Two girls, aged 10 and 14, and a 51-year-old grandmother, died in the flames. The Federal Prosecutor's Office said that the charges against Lars C, an apprentice who lives in Molln, were based on the statement of a witness at the scene of the crime, confirmed by subsequent inquiries. The charges include triple murder, attempted murder and arson.
Lars C has been a member, since the beginning of September at the latest, of a neo-Nazi group led by a 25-year-old man who was arrested last week, along with nine others, on suspicion of having carried out several earlier fire-bombings against asylum-seekers' hostels in northern Germany.
According to the prosecutor's office, Lars C had already participated on 5 September, along with 30 masked comrades armed with clubs and petrol bombs, in an attack on a hostel in Pritzier, in eastern Germany. In all, 11 members of the group that had been on the rampage in the north of the country are now under arrest. The group is said to be an extreme-right terrorist organisation dedicated to acts of violence against foreigners.
The killing of the three Turks provoked a storm of outrage both in Germany and abroad, and impelled the government in Bonn to adopt a tougher line against extreme-right activities. The reaction in Israel has been particularly harsh, with the government in Jerusalem expressing its deepest concern at the recrudescence of 'racism, neo-Nazism and anti-Semitism in Germany'.
In a response to such statements, the Bonn government said yesterday that 'with all due respect for Israeli concern about neo-Nazi activities in Germany, the government states with all necessary firmness that these are the excesses of isolated groups, which will be pursued with all the toughness of the law'. The Bonn government gave an assurance that 'the authorities are making every effort to solve these problems of internal security'.
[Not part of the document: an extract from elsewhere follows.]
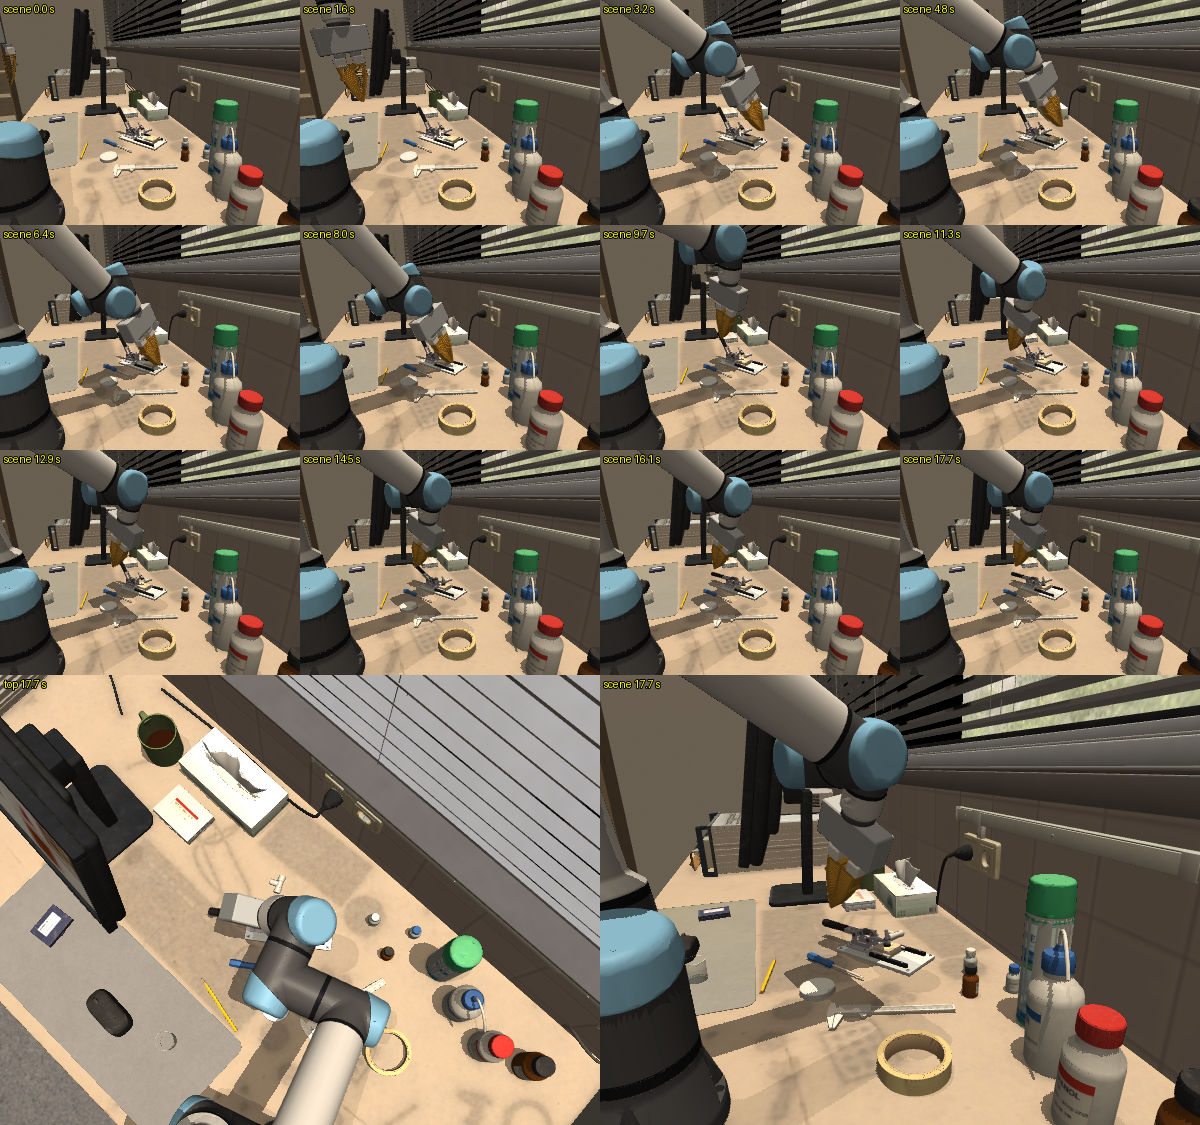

The leader of the Jewish community in Germany, Ignatz Bubis, warned yesterday against the risk of people becoming complacent because of the daily reports of extreme-right outrages. Noting that 16 people had died already this year as a result of right-wing violence, Mr Bubis said in a speech at the memorial of the Bergen-Belsen concentration camp, that 'we simply cannot behave as if such a situation were normal'.
The violence against foreigners continued over the weekend, despite the new, tough approach adopted by the authorities. Two more asylum-seekers' hostels were fire-bombed, as was a house belonging to Turks, on Sunday night.
According to the head of the Centre for Turkish Studies in Essen, Professor Faruk Sen, Turks living in the Ruhr industrial heartland are beginning to arm themselves and form self-defence groups out of fear of escalating racist violence.